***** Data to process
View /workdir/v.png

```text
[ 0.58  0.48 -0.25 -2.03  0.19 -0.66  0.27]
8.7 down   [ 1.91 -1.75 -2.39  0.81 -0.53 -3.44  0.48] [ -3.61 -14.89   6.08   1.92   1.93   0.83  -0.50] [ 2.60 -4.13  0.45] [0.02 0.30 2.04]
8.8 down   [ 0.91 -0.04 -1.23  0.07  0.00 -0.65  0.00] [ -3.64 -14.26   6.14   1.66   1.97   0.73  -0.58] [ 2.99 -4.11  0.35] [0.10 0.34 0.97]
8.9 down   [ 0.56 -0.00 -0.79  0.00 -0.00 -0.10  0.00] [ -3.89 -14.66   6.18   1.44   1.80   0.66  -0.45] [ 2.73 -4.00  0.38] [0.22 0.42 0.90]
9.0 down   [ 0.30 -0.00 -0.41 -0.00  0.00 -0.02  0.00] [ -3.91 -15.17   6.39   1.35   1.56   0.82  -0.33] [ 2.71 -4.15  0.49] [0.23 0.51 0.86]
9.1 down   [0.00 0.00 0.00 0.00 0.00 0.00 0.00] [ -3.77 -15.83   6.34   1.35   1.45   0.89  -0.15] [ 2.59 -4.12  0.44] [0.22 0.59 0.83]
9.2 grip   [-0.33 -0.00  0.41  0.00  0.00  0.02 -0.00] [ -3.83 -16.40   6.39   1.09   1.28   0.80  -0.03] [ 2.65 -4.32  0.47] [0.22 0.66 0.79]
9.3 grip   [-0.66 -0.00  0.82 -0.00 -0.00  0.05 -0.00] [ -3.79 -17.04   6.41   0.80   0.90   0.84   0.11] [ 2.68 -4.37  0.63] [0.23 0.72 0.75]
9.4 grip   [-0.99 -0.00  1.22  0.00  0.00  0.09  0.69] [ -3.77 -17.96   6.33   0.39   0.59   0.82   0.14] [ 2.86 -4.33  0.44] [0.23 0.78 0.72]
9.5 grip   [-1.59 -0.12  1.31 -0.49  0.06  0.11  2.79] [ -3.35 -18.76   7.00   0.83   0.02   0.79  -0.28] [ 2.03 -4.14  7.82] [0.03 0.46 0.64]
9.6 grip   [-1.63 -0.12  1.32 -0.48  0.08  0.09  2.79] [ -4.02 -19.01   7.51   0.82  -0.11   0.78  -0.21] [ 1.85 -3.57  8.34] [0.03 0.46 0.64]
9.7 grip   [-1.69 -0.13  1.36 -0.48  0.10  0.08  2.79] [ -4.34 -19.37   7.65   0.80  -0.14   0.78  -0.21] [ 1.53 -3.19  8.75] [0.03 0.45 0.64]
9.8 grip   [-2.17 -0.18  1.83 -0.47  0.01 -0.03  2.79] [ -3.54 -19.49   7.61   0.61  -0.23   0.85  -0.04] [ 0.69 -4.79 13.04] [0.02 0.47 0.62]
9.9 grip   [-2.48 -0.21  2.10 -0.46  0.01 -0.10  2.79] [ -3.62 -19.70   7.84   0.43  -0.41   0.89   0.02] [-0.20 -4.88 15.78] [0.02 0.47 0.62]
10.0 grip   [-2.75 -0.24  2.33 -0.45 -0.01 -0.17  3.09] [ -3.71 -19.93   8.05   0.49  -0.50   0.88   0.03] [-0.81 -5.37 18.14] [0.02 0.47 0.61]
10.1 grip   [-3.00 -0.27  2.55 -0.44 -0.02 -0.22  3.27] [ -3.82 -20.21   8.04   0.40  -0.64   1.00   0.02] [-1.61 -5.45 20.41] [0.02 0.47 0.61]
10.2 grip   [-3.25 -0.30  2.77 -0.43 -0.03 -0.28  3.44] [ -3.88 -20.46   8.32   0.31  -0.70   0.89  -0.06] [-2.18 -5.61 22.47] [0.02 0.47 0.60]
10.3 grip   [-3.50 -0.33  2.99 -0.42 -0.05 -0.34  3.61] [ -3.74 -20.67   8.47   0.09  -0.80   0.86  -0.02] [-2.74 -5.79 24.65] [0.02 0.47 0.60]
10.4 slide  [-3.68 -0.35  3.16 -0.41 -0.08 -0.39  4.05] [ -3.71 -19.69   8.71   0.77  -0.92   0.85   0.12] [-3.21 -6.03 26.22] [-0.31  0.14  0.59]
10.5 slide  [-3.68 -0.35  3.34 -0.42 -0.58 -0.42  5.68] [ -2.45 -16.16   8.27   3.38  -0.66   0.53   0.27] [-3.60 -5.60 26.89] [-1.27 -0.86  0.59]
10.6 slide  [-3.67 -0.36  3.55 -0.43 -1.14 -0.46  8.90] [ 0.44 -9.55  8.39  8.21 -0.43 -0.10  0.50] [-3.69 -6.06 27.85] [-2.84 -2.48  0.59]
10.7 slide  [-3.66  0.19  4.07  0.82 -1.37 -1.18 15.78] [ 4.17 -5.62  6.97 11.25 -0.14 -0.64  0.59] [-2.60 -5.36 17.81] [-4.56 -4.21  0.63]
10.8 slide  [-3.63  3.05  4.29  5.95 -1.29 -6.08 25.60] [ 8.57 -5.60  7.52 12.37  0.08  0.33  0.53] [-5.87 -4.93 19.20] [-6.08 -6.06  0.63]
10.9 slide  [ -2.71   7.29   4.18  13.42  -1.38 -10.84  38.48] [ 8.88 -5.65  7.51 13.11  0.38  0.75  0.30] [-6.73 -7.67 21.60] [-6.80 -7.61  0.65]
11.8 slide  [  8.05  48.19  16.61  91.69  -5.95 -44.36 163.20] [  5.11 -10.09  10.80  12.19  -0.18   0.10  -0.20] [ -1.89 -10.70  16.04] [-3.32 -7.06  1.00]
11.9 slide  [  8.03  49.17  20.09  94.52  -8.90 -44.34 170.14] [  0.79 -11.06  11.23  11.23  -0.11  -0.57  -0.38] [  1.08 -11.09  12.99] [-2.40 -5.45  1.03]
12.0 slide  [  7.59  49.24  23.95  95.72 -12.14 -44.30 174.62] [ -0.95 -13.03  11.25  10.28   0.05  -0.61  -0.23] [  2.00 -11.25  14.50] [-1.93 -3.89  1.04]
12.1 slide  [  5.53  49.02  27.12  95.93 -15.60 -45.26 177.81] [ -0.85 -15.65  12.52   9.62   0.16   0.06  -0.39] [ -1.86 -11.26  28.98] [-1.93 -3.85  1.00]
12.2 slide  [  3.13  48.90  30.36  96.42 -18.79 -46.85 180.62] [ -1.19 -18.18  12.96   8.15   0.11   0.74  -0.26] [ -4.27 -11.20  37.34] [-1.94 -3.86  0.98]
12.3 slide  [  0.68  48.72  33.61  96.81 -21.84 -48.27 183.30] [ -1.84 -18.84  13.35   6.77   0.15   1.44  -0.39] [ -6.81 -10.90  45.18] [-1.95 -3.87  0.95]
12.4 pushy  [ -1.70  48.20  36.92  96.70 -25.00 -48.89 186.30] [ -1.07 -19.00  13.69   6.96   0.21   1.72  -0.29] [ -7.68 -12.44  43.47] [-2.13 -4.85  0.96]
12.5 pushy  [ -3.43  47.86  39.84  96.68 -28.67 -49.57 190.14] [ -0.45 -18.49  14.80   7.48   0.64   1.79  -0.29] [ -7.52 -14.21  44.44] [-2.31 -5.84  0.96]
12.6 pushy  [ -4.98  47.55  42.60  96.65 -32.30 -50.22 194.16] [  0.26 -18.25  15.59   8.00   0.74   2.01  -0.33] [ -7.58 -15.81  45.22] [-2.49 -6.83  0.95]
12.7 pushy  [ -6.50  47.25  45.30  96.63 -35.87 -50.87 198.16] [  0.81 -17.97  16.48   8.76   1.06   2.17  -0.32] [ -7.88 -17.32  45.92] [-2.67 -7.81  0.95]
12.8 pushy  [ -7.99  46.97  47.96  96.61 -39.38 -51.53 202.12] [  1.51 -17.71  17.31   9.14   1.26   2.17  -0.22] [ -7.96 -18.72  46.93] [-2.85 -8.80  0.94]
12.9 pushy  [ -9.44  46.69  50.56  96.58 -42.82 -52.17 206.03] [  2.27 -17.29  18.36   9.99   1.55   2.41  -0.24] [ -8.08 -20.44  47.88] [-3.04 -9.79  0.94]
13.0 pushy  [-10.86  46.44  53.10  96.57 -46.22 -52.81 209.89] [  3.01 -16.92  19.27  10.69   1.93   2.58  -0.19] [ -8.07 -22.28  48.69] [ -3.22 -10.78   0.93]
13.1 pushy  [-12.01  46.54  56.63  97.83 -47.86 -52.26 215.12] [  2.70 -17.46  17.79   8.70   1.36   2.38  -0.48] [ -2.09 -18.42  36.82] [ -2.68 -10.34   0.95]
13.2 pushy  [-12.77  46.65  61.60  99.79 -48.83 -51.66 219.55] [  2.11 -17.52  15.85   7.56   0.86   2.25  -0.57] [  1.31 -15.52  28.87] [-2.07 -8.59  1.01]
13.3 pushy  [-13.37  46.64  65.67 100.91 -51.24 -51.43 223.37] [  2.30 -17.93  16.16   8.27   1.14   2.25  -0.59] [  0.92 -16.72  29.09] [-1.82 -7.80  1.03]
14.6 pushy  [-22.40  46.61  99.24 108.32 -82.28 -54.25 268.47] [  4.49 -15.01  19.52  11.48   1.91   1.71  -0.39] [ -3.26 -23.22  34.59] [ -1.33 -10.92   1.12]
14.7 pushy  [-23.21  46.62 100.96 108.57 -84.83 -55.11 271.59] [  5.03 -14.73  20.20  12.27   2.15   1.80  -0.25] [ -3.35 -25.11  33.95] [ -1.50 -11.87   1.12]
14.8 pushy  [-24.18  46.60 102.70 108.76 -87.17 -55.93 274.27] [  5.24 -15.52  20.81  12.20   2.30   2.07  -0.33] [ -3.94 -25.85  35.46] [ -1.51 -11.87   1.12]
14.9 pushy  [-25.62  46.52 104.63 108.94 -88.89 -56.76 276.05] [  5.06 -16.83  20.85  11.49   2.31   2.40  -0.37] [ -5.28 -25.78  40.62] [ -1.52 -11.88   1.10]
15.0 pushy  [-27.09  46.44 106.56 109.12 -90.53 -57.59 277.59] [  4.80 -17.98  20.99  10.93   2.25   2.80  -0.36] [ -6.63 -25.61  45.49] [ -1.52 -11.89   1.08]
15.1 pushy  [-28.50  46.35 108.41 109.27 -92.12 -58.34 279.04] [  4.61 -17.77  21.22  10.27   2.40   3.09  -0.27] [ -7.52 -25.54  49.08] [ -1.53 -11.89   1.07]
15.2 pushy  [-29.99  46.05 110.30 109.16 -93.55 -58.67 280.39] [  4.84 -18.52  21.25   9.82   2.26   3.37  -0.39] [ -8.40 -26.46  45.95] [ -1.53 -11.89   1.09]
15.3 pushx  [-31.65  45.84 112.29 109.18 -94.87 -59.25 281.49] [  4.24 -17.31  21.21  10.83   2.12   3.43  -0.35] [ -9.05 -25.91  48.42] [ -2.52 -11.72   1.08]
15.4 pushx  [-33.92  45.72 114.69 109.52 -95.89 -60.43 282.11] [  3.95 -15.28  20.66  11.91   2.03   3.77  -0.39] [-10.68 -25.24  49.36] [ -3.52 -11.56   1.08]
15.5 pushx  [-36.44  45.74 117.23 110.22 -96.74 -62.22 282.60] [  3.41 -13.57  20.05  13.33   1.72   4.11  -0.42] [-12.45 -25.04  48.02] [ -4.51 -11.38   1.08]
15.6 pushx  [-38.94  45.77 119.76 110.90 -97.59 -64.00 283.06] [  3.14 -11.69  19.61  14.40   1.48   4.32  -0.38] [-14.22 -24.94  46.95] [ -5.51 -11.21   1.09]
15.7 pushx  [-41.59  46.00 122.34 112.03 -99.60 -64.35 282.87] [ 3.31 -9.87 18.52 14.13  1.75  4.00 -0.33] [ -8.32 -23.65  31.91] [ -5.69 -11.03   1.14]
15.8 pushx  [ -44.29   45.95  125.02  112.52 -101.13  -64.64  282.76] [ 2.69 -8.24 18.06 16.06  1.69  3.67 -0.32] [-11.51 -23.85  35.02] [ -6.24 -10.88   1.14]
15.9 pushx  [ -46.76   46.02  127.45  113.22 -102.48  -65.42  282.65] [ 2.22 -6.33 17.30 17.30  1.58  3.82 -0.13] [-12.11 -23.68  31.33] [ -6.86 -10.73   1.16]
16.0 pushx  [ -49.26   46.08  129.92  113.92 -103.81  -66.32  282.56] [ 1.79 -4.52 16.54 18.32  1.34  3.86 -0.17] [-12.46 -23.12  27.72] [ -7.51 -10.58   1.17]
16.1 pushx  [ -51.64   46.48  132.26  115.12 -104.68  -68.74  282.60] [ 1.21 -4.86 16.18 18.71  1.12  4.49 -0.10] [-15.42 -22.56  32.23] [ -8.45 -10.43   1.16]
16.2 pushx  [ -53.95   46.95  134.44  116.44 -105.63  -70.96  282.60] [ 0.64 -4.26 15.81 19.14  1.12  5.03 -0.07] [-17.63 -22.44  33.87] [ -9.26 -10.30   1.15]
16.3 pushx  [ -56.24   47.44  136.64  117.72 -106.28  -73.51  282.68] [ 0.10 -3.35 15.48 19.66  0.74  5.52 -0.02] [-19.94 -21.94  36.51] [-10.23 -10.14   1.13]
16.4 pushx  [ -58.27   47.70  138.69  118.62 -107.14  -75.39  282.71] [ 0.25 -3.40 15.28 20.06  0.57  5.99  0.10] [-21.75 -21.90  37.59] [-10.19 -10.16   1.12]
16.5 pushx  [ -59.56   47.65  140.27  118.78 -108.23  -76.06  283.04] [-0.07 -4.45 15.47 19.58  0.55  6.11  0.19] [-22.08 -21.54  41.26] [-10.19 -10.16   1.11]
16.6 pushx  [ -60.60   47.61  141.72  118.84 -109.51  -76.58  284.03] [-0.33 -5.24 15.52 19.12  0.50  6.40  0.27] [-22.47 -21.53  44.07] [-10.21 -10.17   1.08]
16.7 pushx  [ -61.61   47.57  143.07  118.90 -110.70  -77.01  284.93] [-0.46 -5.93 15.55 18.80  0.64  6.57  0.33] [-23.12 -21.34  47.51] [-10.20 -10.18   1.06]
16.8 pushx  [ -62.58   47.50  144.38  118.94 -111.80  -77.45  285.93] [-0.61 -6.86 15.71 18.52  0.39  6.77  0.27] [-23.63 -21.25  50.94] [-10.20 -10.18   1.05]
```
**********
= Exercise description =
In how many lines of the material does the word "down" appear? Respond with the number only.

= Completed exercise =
5